Delay could hurt Democratic presidential hopefuls
Scott Brennan, former state party chair and current rules committee member, said it’s hard to know how a DNC decision to strip Iowa from it’s first-in-the-nation position would impact Democrats’ chances in Iowa in the future. But, he said, it may be difficult for the DNC to make a quick decision after the midterms.
It’s unlikely that the DNC will be able to push through a complete approval for the presidential nominating process schedule before the end of the year, he said. After the election, Nov. 8, the rules committee must convene to approve a calendar. That line-up must also receive approval and ratification from the entire DNC. This would require calling additional meetings, Brennan said, which may be difficult to fit in during end-of-year holidays.

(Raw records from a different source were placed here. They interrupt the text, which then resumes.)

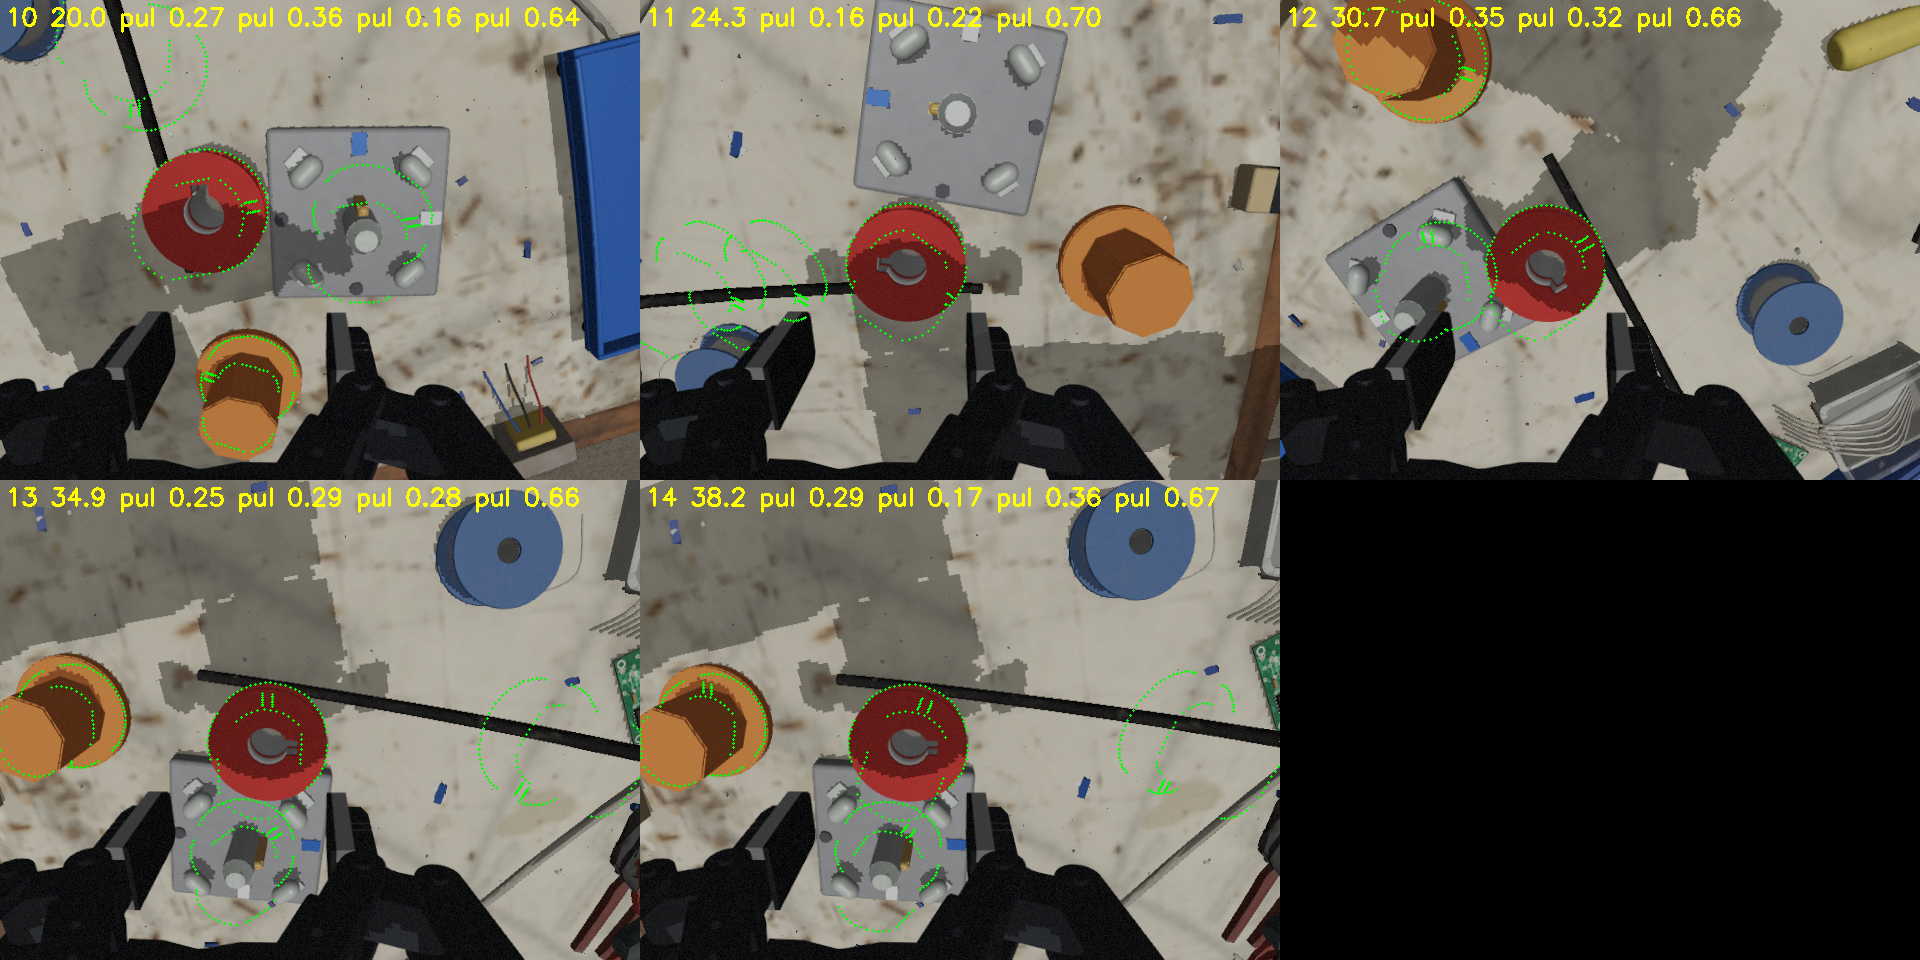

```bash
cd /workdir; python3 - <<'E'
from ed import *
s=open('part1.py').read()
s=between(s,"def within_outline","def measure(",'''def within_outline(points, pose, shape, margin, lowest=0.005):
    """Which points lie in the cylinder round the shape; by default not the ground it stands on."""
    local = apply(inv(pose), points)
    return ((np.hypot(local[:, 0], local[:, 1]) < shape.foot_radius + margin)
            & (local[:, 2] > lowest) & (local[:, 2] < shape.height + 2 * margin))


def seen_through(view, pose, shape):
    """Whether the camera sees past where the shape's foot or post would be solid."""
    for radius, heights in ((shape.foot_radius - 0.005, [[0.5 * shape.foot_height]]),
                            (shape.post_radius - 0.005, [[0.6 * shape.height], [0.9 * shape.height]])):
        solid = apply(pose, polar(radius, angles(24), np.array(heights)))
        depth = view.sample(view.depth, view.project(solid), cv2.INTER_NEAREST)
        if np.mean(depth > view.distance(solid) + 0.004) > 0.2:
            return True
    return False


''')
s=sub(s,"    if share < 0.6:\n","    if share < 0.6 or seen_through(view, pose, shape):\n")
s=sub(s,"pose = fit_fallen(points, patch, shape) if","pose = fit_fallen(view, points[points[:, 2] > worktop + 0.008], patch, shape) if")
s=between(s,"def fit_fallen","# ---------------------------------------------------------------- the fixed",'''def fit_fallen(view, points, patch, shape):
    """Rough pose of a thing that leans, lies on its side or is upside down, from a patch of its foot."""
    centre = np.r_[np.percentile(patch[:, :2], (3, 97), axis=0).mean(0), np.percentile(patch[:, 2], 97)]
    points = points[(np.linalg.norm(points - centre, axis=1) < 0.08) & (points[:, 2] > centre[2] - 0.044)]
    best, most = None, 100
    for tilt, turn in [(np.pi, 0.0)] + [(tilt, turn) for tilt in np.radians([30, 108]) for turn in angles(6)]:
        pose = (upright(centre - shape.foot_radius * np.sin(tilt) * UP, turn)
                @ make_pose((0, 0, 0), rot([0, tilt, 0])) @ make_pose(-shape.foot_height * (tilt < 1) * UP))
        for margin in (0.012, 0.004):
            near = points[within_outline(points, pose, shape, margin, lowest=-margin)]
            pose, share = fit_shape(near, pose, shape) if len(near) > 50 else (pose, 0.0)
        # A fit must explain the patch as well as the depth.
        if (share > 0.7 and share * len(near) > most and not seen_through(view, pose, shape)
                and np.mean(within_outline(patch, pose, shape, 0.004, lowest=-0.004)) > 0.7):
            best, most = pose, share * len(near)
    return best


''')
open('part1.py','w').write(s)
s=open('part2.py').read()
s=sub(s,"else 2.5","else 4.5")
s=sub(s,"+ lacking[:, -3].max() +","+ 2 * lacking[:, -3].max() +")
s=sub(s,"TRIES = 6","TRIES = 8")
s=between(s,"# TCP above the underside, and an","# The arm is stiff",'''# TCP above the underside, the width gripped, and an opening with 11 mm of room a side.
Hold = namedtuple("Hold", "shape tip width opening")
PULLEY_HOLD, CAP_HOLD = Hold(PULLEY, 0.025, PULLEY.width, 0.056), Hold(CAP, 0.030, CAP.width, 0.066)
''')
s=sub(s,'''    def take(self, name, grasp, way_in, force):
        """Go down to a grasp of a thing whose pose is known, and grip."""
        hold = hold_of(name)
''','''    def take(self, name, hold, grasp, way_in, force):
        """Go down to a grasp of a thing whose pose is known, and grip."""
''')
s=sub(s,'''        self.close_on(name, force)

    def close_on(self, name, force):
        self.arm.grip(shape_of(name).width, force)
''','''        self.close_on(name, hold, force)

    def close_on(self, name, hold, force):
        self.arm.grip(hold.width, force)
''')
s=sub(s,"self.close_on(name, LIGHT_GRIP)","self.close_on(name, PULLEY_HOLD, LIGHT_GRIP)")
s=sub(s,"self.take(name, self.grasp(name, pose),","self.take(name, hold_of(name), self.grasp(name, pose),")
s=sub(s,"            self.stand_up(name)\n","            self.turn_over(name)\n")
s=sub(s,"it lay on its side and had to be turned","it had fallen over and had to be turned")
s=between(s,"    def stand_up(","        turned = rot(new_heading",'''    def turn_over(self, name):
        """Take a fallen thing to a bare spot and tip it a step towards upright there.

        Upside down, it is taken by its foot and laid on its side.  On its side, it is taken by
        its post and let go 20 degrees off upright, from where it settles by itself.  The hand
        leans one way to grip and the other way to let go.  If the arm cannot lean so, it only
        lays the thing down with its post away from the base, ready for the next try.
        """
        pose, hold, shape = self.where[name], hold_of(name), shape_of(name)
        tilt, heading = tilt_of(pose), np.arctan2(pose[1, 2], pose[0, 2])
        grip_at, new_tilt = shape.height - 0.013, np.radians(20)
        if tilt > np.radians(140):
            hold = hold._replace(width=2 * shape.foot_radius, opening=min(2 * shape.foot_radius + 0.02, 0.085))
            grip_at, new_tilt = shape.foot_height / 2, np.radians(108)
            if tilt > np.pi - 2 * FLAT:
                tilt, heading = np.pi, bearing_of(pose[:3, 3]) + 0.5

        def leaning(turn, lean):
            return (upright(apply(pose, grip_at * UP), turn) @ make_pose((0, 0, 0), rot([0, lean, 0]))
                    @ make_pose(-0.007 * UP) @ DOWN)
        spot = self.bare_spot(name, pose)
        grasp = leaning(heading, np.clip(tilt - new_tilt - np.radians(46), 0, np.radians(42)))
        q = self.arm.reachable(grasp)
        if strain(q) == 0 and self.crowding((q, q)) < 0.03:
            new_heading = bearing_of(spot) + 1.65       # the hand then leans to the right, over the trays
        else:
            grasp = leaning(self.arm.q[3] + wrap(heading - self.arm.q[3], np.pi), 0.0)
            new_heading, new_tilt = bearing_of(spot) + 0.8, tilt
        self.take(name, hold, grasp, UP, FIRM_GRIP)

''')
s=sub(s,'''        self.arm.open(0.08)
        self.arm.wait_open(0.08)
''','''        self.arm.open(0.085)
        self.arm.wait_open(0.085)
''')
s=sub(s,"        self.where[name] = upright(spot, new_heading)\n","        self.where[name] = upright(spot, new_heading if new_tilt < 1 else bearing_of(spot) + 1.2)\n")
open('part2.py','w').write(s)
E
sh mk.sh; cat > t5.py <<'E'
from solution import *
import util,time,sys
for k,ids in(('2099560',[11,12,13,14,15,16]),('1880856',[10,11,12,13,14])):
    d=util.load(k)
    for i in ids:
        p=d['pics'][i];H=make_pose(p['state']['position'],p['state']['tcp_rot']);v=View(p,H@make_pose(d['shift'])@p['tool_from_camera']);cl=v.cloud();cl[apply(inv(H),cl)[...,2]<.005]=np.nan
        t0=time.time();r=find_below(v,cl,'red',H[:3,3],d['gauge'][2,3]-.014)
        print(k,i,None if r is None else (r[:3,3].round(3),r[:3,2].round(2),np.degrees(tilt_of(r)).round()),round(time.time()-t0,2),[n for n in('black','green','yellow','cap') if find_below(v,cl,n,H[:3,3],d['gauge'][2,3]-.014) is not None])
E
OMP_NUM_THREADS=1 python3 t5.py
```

Typically, he said, presidential candidates start leaning into the campaign season during the midterms. The DNC may not be concerned about how their delay affects potential candidates because President Joe Biden has said he plans to run for re-election, Brennan said. But not having an early state line-up decided could mean a late start for any Democratic presidential candidates seeking to challenge Biden.
“That’s a pretty short time frame for running a presidential campaign,” Brennan said.
Less than a quarter of Iowans, 23%, said they think Biden should run again for president in 2024, according to the Des Moines Register/Mediacom Iowa Poll in July. Of Democrats alone, the poll found only 37% say he should run again.
Winning approval of Iowa voters should be an important step in the presidential campaign season, Michelle Bailey, 56, said. She came with family members to the Iowa Democratic Wing Ding in Clear Lake Thursday, and said Democrats should pay attention to what’s happening in Iowa.
Regardless of the final voting calendar, Democrats need to win over moderate, rural and working-class voters, she said, and Iowa caucus results reflect those voters’ preferences.
“We need to be pragmatic to win these elections,” she said.
Brennan said he does not think the future of the caucuses will impact Democrats’ chances in Iowa this year.
Retired Navy Adm. Michael Franken, who is running against Grassley, said his campaign is doing fine without national surrogates. He told reporters at the Iowa State Fair it would be “favorable” if Democrats gave Iowa more attention this election cycle, but that Iowans are proving their races are competitive without outside support.
“Iowa has done really fine in getting us the closest that anyone has ever come to (Grassley),” he said.